Weixin OpenClaw Login

Security checks across malware telemetry and agentic risk

Overview

This skill fits its Weixin/OpenClaw login purpose, but it handles login URLs, QR tokens, bot tokens, and local account files without clearly warning users that they are secrets.

Review before installing. Use this only if you trust the Tencent Weixin OpenClaw package and need this login workflow. Treat QR URLs, qrcode values, bot_token, ilink_user_id, terminal output from the polling script, and files under `~/.openclaw/openclaw-weixin/` as secrets; do not paste them into chats, tickets, logs, screenshots, or repositories unless fully redacted.

SkillSpector

By NVIDIA
Vulnerability Patterns
  • Data ExfiltrationExternal Transmission, Env Variable Harvesting, File System Enumeration
  • Prompt InjectionInstruction Override, Hidden Instructions, Exfiltration Commands
  • Privilege EscalationExcessive Permissions, Sudo/Root Execution, Credential Access
  • Supply ChainUnpinned Dependencies, External Script Fetching, Obfuscated Code
  • Excessive AgencyUnrestricted Tool Access, Autonomous Decision Making, Scope Creep
Findings (4)

Missing User Warnings

Medium
Confidence
88% confidence
Finding
The skill instructs users to fetch login QR URLs and poll login status tokens from Tencent endpoints without warning that the qrcode token and returned fields may be login-session artifacts. In a login-flow skill, omission of handling guidance increases the chance users expose tokens in shell history, logs, screenshots, or shared terminals, enabling account/session misuse or privacy leakage.

Missing User Warnings

Medium
Confidence
95% confidence
Finding
The skill points users to local state files that contain bot tokens and even shows the token-bearing JSON shape, but does not label these files as secrets or warn against copying, sharing, or loosening permissions. Anyone who gains access to these files could potentially reuse the token to impersonate the connected Weixin/OpenClaw account or disrupt the integration.

Missing User Warnings

Medium
Confidence
92% confidence
Finding
The document explicitly recommends sharing the raw QR-code login URL because it is more reliable than the rendered terminal QR code, but it does not treat that URL as an authentication secret. In this login flow, the raw QR URL is the actual login carrier; anyone who receives or intercepts it may be able to scan and bind the session, enabling unauthorized account access or session hijacking.

Missing User Warnings

Medium
Confidence
95% confidence
Finding
The notes include a successful response containing `bot_token` and describe exact local credential storage paths without warning that these are secrets.
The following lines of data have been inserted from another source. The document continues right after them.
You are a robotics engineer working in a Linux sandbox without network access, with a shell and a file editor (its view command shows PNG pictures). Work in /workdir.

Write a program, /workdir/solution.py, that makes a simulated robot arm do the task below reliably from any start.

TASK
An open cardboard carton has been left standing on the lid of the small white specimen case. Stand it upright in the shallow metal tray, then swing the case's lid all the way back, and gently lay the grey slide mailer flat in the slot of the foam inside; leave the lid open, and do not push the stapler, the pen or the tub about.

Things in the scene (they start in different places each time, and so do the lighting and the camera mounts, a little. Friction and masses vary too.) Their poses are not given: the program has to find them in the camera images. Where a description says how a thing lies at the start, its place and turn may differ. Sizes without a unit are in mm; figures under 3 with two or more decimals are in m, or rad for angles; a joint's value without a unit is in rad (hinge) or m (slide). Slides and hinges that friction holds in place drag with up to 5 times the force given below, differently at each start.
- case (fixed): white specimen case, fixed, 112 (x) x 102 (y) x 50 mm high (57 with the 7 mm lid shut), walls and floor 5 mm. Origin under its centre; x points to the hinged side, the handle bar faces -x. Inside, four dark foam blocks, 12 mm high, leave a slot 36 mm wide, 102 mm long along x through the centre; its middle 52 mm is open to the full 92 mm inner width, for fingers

This materially lowers the barrier to credential theft: users may paste live tokens into support channels or expose stored account files, leading to account takeover, replay of authenticated sessions, or broader compromise of the connected OpenClaw/Weixin integration.

VirusTotal

64/64 vendors flagged this skill as clean.

View on VirusTotal

Static analysis

No suspicious patterns detected.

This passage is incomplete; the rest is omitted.